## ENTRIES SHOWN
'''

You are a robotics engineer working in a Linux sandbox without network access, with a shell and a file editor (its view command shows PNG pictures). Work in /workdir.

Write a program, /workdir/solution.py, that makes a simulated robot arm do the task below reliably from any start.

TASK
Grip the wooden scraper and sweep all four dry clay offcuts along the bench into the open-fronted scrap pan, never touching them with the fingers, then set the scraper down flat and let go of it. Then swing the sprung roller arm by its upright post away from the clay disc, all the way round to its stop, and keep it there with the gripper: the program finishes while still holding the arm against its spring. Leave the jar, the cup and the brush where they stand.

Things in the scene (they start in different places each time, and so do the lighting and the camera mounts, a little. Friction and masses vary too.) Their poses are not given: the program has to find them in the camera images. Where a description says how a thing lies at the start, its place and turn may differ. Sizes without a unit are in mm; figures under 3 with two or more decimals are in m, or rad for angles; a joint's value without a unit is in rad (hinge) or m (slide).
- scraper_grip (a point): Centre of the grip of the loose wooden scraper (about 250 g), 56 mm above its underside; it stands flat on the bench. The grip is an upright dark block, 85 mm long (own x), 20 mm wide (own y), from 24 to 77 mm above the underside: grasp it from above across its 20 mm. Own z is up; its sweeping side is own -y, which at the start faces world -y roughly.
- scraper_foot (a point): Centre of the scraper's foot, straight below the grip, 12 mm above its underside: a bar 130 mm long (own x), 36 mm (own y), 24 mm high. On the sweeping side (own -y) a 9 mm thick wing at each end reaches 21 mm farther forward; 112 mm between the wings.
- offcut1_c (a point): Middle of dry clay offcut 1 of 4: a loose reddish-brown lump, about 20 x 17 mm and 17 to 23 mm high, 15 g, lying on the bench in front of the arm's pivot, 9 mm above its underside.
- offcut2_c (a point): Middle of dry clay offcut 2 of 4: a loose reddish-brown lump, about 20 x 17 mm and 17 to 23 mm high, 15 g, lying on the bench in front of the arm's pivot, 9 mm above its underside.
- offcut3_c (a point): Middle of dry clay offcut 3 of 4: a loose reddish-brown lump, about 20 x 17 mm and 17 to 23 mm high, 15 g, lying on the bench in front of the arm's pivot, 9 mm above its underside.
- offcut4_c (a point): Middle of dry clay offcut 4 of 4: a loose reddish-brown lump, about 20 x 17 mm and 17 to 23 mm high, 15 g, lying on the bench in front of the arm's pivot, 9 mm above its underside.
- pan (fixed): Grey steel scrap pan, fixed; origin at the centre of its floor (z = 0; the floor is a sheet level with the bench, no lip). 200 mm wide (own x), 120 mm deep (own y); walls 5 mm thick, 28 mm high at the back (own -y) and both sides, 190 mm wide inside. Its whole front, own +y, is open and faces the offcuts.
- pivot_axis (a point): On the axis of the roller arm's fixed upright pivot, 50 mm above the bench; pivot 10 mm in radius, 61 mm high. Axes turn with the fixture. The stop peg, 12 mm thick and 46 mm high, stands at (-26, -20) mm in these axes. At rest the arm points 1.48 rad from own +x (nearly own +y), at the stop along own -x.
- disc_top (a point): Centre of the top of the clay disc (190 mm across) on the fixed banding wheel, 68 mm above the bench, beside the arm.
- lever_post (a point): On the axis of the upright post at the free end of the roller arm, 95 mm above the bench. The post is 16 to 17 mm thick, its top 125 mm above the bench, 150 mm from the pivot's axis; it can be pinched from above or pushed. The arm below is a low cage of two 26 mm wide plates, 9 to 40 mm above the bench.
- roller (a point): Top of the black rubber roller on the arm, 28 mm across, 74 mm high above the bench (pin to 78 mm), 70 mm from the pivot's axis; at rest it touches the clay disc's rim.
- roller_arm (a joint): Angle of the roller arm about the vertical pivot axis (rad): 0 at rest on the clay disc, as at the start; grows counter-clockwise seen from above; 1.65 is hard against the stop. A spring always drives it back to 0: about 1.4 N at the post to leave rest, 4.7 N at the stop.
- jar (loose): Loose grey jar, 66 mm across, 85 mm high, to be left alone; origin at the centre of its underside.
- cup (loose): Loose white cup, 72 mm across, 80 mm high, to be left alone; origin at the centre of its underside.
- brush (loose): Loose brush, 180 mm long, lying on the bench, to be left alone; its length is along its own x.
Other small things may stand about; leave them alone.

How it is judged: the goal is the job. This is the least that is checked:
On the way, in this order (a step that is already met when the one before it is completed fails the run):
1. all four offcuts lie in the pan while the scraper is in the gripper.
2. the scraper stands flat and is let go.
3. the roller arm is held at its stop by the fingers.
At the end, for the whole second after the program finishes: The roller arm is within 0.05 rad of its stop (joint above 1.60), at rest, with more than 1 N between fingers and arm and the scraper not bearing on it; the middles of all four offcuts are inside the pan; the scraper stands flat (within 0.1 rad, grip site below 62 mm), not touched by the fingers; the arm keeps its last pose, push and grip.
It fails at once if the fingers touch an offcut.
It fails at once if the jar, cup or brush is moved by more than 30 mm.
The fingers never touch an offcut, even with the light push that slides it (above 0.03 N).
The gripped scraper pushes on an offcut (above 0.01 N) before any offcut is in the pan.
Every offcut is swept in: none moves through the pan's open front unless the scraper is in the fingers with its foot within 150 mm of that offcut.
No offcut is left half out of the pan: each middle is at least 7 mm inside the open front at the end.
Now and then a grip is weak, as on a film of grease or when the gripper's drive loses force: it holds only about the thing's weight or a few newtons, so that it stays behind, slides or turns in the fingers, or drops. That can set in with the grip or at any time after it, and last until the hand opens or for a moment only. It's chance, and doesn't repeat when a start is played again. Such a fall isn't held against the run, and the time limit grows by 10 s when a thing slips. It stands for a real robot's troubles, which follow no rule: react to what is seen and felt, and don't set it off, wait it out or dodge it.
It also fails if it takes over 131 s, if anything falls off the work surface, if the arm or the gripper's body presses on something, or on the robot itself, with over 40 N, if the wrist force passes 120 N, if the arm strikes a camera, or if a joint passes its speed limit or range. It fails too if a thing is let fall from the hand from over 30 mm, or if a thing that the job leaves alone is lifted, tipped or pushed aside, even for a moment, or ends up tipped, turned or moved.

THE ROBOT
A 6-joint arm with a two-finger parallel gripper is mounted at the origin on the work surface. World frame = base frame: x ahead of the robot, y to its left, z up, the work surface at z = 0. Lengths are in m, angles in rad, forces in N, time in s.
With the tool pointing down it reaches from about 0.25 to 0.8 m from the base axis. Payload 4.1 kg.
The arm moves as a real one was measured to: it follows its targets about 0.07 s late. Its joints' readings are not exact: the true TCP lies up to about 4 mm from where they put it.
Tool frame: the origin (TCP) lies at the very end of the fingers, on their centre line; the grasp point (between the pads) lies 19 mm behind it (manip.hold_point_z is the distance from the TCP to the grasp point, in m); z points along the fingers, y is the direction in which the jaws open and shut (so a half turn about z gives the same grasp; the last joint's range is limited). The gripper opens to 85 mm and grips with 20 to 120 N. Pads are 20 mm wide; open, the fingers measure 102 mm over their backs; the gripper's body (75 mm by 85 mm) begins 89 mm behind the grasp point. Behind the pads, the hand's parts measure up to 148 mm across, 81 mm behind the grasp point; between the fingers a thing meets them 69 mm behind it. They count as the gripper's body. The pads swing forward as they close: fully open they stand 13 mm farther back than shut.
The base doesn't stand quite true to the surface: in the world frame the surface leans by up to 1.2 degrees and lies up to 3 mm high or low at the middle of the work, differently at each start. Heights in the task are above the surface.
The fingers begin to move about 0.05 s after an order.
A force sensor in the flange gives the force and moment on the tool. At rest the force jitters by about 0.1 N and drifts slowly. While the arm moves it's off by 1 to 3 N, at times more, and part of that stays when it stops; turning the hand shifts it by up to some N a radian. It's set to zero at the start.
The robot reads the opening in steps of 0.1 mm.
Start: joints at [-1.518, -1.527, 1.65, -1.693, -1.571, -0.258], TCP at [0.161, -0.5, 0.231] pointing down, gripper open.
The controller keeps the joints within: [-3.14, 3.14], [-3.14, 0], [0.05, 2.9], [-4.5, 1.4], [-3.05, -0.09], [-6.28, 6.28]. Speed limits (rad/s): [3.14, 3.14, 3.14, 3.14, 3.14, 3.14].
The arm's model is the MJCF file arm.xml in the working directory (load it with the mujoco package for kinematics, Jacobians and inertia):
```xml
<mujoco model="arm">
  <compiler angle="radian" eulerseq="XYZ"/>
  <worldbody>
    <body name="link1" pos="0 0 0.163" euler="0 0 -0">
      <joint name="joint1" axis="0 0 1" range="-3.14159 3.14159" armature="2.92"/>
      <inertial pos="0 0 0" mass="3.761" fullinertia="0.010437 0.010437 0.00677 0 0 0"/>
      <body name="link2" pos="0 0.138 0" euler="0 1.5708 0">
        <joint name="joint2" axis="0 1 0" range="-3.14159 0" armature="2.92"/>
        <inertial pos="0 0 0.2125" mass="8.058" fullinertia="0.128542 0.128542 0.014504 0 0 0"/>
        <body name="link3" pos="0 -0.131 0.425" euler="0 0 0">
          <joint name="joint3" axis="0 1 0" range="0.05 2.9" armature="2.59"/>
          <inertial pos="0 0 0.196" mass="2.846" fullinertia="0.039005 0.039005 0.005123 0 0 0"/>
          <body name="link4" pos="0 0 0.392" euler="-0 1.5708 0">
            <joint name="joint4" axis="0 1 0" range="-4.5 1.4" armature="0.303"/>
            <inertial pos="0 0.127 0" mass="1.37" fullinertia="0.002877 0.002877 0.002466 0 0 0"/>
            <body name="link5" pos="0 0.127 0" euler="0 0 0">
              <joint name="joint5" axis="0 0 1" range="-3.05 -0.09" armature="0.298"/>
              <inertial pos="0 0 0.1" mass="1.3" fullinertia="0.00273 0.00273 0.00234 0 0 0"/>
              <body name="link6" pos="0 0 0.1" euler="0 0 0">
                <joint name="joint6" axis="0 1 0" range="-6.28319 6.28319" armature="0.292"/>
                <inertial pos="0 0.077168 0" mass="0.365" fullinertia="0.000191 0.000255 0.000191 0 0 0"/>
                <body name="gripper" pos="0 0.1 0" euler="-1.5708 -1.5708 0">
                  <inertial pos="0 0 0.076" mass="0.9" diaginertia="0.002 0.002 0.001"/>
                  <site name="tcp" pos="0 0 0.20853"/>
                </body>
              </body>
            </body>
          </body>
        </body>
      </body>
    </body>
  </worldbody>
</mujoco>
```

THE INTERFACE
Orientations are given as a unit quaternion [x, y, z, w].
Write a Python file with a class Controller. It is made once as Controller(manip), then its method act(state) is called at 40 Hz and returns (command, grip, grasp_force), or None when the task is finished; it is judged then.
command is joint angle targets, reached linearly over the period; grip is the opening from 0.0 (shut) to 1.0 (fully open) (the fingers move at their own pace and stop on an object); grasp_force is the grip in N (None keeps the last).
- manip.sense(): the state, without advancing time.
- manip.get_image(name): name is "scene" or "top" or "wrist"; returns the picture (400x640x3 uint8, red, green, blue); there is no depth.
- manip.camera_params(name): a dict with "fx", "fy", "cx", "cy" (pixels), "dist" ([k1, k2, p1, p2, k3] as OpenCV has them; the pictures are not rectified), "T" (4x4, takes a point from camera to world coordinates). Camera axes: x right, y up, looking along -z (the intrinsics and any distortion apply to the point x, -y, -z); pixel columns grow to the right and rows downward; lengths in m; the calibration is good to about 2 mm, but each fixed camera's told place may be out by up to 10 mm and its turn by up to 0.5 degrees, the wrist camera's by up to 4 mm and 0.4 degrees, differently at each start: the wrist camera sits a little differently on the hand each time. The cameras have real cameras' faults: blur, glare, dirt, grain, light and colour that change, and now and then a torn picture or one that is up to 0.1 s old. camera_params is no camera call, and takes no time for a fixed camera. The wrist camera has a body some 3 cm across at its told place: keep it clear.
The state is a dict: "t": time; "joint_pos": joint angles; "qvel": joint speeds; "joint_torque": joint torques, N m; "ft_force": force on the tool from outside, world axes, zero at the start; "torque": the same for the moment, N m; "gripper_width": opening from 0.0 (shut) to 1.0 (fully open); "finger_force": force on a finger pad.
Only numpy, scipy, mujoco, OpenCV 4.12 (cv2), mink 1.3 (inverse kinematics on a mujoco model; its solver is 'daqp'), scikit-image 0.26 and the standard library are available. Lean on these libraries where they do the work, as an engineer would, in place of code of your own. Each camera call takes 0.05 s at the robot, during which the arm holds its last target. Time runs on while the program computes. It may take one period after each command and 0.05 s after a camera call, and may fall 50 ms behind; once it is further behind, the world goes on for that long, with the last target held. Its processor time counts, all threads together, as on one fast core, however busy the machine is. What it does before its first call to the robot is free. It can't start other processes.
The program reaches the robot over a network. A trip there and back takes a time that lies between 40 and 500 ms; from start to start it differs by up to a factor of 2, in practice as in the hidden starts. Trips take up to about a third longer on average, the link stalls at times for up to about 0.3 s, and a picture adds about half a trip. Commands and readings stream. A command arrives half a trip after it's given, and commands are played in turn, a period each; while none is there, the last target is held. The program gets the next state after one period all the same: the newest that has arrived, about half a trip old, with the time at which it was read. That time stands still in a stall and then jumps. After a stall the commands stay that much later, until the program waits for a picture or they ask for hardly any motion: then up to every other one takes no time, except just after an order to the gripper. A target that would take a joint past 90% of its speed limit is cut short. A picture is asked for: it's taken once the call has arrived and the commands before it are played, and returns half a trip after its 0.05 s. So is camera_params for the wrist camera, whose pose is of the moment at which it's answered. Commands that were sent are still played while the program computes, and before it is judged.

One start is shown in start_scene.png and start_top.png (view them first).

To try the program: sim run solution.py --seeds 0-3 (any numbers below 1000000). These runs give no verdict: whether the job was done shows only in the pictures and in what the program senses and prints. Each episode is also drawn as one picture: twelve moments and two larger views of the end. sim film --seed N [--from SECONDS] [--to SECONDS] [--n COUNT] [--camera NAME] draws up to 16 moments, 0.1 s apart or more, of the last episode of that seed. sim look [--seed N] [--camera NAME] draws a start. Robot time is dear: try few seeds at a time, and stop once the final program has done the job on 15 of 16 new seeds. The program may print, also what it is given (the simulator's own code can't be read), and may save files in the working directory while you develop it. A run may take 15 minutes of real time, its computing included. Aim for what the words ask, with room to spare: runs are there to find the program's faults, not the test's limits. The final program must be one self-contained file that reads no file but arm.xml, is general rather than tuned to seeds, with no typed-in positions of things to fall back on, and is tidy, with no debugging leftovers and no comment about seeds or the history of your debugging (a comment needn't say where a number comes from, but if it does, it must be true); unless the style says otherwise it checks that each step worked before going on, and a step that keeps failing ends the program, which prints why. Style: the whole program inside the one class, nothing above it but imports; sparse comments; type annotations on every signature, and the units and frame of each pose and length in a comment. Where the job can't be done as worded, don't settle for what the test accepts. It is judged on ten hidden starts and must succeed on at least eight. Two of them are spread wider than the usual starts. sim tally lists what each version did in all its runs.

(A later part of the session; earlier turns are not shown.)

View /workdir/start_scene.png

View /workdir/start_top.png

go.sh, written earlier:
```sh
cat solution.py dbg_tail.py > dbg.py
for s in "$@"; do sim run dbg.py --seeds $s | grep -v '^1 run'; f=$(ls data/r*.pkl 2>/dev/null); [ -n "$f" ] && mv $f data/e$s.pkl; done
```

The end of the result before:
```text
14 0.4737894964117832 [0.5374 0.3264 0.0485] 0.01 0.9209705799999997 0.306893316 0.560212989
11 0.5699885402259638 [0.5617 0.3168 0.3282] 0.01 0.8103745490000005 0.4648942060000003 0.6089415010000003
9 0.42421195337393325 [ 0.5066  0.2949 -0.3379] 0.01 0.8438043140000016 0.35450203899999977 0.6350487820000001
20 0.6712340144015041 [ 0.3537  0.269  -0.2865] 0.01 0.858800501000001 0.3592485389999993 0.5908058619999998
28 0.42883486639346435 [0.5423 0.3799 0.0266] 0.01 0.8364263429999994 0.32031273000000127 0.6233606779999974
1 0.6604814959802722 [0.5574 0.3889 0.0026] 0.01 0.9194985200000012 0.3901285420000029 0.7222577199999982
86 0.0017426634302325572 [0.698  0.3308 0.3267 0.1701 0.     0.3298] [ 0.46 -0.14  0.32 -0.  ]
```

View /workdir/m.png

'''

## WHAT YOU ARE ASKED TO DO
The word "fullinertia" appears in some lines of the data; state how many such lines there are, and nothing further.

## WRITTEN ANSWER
6